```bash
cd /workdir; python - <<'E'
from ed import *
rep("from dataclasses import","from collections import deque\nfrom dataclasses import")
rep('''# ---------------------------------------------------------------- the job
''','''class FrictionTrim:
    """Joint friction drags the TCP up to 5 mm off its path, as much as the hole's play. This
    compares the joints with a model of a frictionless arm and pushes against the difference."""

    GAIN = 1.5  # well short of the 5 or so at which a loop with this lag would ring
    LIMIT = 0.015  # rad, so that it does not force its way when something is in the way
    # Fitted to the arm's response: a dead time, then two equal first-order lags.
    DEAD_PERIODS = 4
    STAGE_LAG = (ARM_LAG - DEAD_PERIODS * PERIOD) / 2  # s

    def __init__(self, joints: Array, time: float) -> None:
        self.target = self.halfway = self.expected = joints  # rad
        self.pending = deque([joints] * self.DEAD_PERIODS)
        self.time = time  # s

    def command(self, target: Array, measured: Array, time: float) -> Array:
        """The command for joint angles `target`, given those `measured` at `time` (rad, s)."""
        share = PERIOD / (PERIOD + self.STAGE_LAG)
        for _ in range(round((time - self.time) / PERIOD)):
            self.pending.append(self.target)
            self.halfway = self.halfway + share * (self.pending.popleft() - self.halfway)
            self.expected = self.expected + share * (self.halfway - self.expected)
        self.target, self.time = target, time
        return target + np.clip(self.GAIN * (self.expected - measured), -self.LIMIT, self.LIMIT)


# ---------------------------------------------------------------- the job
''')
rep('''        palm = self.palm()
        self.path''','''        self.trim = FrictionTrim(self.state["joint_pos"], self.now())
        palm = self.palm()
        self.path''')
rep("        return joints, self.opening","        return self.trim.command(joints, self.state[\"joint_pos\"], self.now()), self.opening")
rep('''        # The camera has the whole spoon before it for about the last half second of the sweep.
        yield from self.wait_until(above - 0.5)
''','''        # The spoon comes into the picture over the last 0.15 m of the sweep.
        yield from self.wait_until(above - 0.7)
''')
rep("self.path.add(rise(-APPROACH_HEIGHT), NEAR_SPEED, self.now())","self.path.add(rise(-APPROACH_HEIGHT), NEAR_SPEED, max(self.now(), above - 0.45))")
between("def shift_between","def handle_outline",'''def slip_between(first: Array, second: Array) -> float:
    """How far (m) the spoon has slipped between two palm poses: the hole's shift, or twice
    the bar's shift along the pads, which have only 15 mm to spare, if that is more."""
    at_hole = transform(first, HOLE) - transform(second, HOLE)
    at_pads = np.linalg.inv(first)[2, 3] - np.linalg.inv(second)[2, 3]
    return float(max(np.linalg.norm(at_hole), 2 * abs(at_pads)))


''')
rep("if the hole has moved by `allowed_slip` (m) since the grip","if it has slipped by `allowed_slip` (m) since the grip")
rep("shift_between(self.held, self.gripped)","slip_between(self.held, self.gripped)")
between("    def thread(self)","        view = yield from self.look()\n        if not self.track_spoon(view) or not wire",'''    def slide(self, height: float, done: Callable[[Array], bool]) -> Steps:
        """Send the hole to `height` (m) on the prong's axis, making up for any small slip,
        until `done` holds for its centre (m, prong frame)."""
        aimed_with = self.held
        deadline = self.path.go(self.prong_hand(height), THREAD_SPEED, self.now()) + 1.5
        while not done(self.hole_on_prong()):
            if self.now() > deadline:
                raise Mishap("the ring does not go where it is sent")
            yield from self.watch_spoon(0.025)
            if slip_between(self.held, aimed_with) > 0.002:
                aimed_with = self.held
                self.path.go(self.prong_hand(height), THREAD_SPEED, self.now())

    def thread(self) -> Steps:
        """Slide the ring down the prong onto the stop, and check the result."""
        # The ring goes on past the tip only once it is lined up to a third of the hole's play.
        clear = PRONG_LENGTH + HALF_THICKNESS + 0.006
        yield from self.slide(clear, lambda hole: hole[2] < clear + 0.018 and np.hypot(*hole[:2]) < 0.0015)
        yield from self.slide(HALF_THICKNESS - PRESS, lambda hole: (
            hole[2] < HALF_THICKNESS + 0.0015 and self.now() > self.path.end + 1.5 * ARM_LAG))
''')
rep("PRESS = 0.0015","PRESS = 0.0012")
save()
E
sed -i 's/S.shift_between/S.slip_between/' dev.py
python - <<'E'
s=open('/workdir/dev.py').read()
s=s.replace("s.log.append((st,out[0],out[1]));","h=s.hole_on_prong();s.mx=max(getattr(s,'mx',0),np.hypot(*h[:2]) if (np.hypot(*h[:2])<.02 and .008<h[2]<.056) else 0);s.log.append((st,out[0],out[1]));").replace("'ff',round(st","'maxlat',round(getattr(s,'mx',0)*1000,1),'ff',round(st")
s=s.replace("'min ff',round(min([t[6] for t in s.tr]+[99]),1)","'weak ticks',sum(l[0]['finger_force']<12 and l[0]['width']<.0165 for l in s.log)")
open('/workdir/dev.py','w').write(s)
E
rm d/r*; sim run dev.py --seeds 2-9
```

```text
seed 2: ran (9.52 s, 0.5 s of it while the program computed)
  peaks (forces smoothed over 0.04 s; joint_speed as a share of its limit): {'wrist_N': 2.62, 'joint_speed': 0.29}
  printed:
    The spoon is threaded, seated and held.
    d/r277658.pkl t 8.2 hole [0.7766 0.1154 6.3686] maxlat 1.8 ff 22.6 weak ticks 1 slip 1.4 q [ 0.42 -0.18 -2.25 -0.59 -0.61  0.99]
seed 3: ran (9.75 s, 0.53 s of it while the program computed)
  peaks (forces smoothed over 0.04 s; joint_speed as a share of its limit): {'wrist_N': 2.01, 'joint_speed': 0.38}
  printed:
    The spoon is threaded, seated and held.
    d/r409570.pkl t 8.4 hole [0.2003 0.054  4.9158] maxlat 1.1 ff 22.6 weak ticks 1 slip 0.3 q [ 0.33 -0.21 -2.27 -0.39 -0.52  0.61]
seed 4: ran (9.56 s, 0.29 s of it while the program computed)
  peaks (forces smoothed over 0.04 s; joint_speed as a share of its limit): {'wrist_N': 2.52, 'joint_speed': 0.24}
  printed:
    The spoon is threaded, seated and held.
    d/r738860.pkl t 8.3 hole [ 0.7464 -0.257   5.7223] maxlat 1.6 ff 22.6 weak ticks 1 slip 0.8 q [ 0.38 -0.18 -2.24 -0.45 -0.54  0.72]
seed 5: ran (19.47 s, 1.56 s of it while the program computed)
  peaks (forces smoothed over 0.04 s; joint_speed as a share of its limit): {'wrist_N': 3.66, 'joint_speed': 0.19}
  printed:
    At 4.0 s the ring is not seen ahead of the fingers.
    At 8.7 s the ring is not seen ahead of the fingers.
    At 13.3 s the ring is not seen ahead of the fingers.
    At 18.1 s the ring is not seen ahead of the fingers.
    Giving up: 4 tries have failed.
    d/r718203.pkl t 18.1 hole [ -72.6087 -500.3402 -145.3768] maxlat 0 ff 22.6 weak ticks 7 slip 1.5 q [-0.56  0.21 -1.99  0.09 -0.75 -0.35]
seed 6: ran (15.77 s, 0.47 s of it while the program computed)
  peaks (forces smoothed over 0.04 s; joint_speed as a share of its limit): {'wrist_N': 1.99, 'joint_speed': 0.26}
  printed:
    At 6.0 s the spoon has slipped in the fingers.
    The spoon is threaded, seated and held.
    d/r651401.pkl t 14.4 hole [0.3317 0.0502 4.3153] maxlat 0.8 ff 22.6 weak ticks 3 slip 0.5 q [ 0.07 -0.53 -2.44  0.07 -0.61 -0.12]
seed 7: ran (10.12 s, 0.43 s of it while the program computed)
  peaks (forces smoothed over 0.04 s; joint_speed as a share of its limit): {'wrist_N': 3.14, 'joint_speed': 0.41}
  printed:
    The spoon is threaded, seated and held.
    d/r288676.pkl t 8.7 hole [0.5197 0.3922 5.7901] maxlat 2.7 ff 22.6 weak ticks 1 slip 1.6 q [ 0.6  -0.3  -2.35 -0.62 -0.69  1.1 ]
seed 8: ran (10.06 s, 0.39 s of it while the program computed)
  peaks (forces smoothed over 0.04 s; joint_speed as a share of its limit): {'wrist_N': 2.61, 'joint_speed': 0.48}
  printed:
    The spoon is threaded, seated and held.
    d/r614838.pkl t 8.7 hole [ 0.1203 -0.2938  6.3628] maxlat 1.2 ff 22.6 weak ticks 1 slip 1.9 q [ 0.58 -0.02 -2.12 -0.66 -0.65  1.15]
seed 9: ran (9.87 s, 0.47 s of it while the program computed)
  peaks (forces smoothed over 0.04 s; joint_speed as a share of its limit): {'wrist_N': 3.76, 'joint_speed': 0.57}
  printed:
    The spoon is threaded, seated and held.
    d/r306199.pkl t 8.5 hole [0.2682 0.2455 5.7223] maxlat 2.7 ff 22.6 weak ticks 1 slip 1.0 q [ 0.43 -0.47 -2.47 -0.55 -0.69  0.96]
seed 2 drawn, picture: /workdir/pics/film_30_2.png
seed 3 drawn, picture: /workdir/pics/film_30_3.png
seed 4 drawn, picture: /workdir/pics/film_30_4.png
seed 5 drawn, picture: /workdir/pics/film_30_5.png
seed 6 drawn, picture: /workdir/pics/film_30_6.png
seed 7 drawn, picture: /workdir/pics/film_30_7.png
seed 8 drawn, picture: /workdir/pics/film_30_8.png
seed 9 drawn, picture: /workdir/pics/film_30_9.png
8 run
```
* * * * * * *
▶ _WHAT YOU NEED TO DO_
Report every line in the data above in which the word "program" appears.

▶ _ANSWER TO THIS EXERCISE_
seed 2: ran (9.52 s, 0.5 s of it while the program computed)
seed 3: ran (9.75 s, 0.53 s of it while the program computed)
seed 4: ran (9.56 s, 0.29 s of it while the program computed)
seed 5: ran (19.47 s, 1.56 s of it while the program computed)
seed 6: ran (15.77 s, 0.47 s of it while the program computed)
seed 7: ran (10.12 s, 0.43 s of it while the program computed)
seed 8: ran (10.06 s, 0.39 s of it while the program computed)
seed 9: ran (9.87 s, 0.47 s of it while the program computed)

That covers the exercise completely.